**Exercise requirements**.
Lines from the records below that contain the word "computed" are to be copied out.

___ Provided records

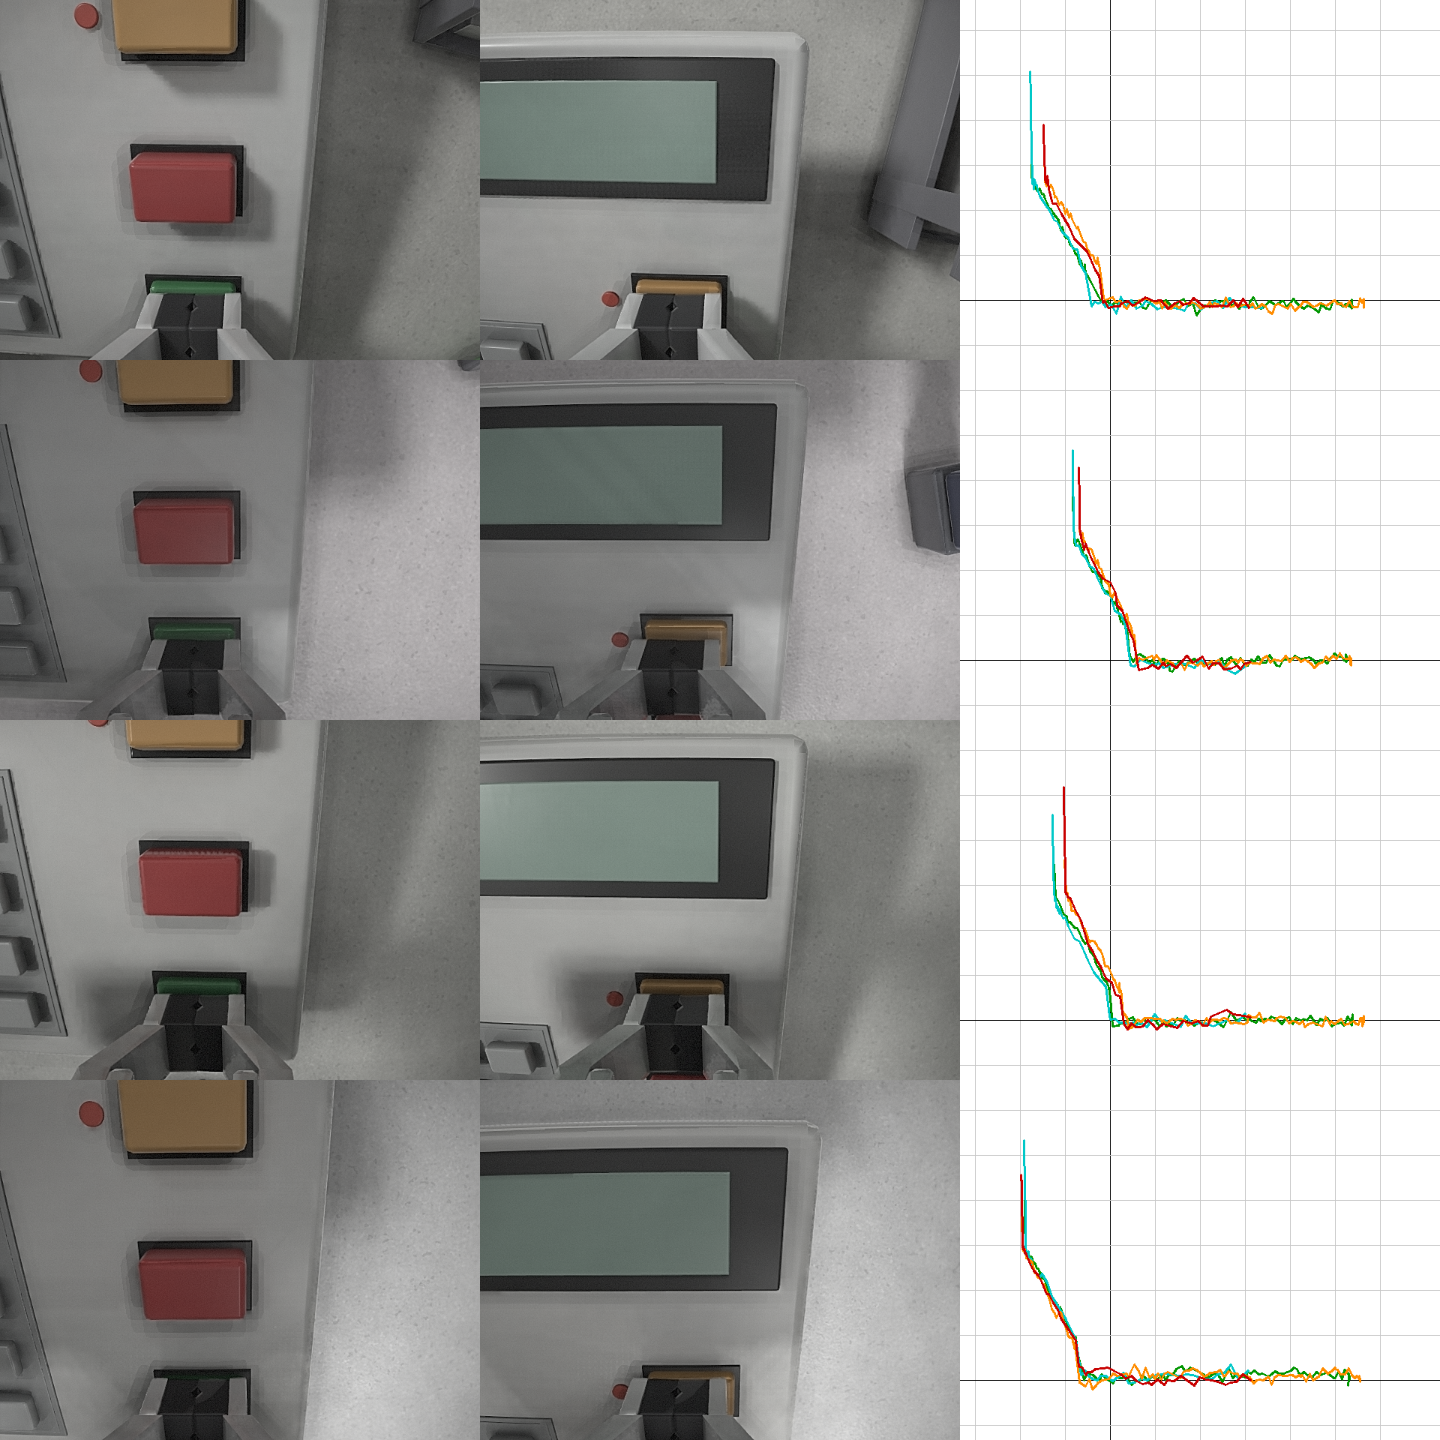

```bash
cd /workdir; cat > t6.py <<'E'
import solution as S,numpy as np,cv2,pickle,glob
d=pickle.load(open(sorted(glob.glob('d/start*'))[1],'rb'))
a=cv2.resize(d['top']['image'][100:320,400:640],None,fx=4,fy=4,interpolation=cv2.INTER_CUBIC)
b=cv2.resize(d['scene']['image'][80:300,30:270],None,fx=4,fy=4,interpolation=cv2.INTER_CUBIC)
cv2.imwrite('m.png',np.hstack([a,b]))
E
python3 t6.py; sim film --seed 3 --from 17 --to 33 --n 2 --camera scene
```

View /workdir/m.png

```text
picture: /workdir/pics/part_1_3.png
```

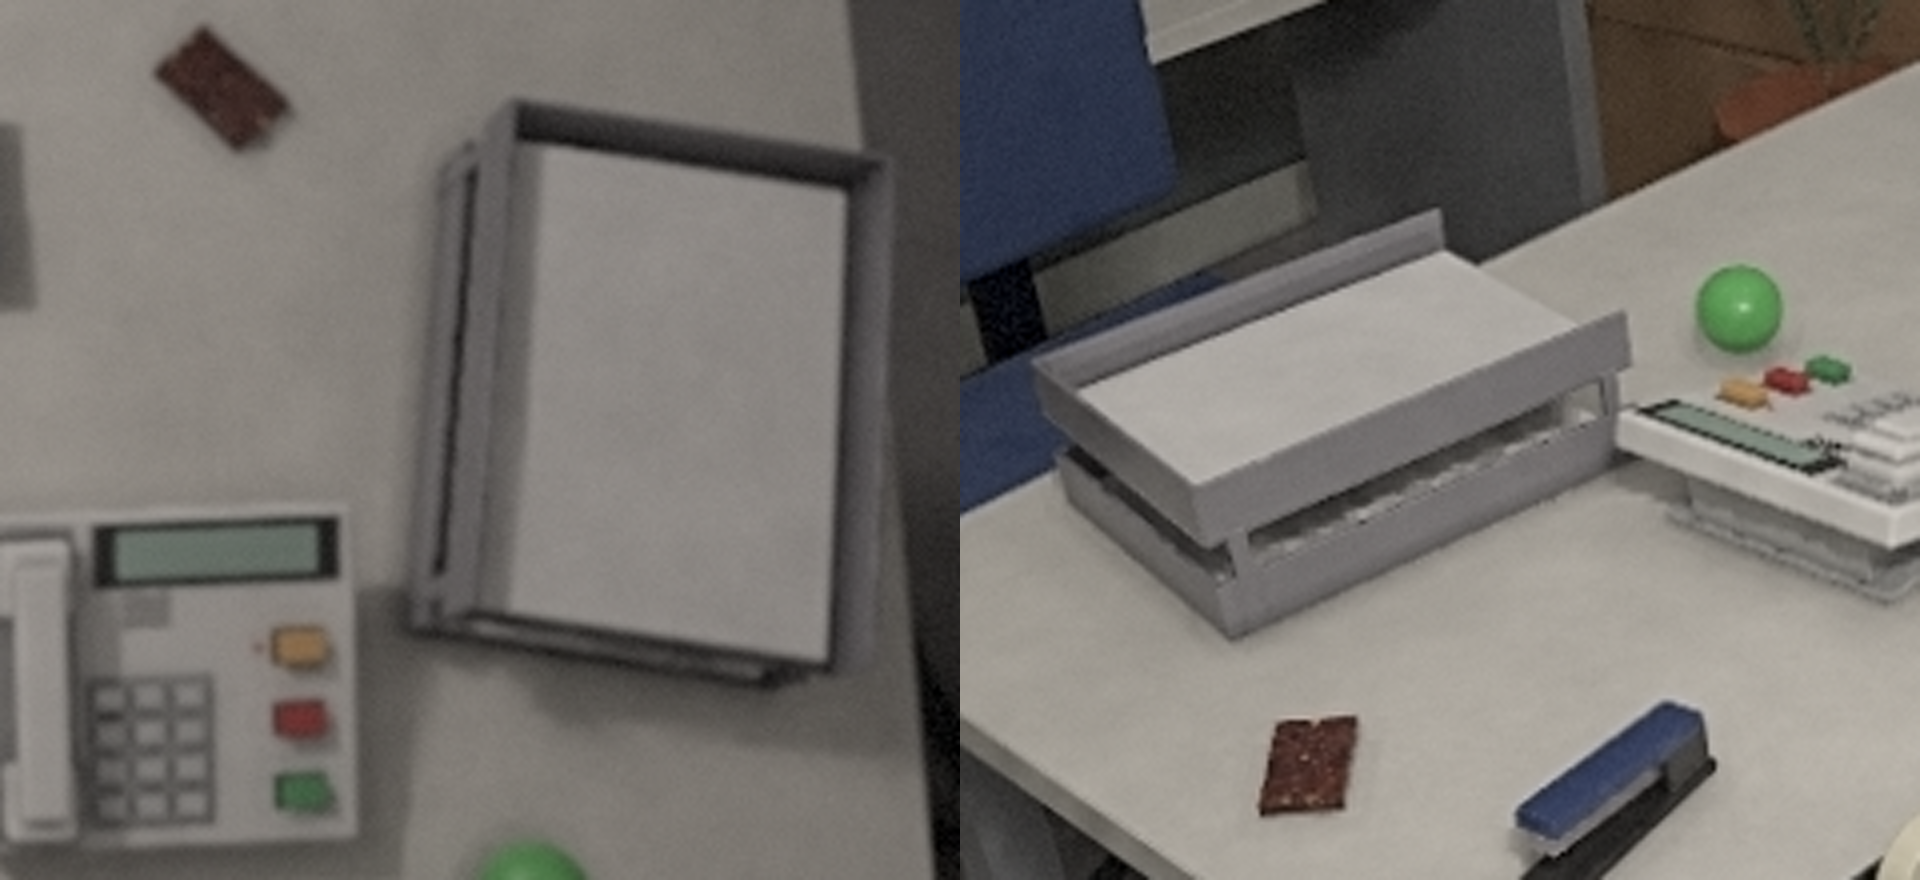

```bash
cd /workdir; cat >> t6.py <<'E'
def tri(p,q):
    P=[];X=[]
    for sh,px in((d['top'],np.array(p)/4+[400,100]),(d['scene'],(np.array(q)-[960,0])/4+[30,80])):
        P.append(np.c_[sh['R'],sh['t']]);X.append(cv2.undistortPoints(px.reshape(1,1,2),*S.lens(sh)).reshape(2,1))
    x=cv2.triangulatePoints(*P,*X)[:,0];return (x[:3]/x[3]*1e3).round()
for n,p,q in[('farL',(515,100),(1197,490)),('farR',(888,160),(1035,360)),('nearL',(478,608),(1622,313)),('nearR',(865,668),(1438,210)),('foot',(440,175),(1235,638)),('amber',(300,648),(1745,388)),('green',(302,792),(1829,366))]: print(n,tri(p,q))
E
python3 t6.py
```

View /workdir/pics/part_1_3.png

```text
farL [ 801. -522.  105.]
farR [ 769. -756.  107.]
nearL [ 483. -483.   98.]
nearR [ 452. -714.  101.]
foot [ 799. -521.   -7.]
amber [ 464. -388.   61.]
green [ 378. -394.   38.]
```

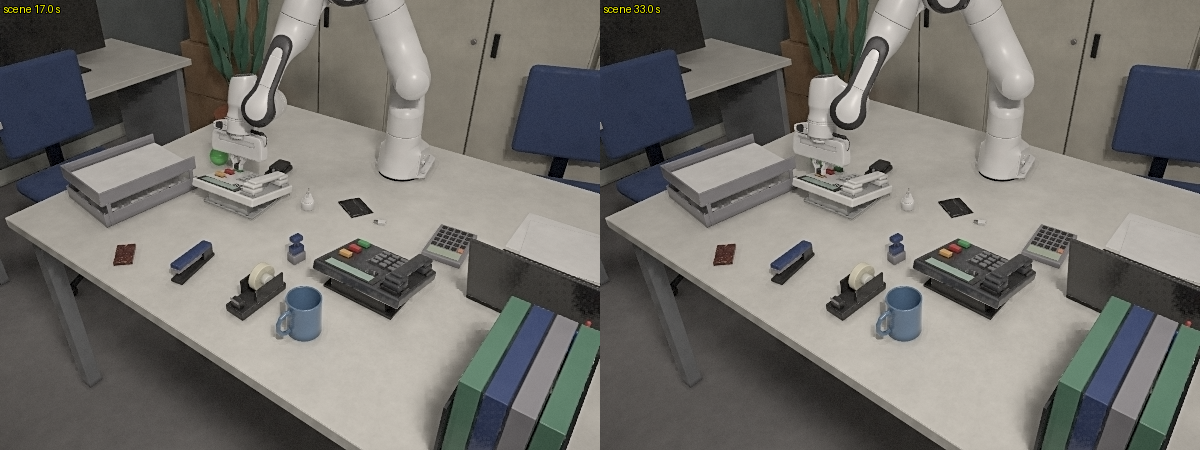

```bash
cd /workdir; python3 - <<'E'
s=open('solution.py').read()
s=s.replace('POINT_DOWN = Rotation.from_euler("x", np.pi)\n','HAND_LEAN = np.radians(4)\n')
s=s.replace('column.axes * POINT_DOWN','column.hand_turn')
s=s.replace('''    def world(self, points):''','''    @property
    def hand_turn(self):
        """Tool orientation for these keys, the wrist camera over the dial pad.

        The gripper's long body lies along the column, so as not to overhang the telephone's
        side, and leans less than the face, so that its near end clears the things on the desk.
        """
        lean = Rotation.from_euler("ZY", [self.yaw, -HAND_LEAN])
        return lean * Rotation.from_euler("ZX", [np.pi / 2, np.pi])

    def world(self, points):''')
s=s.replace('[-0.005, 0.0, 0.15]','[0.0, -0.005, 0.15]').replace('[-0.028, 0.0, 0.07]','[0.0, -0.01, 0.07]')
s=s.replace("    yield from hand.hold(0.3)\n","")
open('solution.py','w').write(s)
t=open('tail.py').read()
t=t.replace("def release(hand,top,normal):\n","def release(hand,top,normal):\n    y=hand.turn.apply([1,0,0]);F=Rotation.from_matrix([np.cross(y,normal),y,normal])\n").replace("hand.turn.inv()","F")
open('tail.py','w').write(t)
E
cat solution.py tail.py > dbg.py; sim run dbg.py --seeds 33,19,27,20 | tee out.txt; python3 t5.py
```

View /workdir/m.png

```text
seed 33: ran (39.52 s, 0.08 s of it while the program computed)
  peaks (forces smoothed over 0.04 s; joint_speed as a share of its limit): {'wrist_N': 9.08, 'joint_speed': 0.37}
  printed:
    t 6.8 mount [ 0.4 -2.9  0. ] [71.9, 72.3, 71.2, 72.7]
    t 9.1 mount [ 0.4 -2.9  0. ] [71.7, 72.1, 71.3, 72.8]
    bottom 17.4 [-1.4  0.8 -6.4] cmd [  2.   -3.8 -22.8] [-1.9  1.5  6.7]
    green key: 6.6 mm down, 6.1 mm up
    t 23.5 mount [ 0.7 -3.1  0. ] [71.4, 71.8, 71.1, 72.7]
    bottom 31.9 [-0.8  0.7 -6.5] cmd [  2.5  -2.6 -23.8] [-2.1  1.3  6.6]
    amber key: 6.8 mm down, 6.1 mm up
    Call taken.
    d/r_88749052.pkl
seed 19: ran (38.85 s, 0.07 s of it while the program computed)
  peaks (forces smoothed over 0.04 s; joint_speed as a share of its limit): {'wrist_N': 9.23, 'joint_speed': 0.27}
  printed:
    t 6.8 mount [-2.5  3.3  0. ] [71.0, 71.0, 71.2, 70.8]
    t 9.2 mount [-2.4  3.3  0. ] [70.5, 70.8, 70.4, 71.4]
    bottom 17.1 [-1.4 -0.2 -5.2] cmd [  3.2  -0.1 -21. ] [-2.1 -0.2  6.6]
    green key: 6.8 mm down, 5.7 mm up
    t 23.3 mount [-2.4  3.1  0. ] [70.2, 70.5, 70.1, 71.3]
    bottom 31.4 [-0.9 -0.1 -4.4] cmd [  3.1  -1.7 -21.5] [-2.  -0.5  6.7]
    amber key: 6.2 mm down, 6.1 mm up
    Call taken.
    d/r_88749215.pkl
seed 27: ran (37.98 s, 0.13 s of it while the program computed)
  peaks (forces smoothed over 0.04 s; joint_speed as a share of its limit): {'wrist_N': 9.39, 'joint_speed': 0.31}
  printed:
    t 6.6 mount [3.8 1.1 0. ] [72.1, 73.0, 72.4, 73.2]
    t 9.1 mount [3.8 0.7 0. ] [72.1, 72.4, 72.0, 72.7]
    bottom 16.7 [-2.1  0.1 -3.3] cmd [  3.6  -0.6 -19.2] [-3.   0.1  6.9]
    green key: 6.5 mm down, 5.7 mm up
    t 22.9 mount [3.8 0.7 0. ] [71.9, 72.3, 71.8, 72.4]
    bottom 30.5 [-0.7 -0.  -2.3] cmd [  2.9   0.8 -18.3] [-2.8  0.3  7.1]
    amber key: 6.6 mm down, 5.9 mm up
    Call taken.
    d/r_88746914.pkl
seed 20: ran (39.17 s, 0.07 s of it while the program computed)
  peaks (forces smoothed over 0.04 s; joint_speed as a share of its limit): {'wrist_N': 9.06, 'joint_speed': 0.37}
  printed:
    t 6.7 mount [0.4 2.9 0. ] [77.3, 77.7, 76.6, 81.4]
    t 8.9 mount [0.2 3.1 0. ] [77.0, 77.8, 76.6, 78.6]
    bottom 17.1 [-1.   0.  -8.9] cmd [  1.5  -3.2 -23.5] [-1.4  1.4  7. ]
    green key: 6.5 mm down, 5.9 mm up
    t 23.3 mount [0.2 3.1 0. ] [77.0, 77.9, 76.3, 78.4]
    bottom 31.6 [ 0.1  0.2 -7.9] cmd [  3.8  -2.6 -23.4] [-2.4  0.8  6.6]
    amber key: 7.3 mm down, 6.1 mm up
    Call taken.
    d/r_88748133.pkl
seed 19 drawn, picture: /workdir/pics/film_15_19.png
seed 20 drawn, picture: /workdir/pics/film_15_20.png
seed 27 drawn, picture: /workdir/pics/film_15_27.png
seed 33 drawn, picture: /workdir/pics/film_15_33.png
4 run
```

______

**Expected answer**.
seed 33: ran (39.52 s, 0.08 s of it while the program computed)
seed 19: ran (38.85 s, 0.07 s of it while the program computed)
seed 27: ran (37.98 s, 0.13 s of it while the program computed)
seed 20: ran (39.17 s, 0.07 s of it while the program computed)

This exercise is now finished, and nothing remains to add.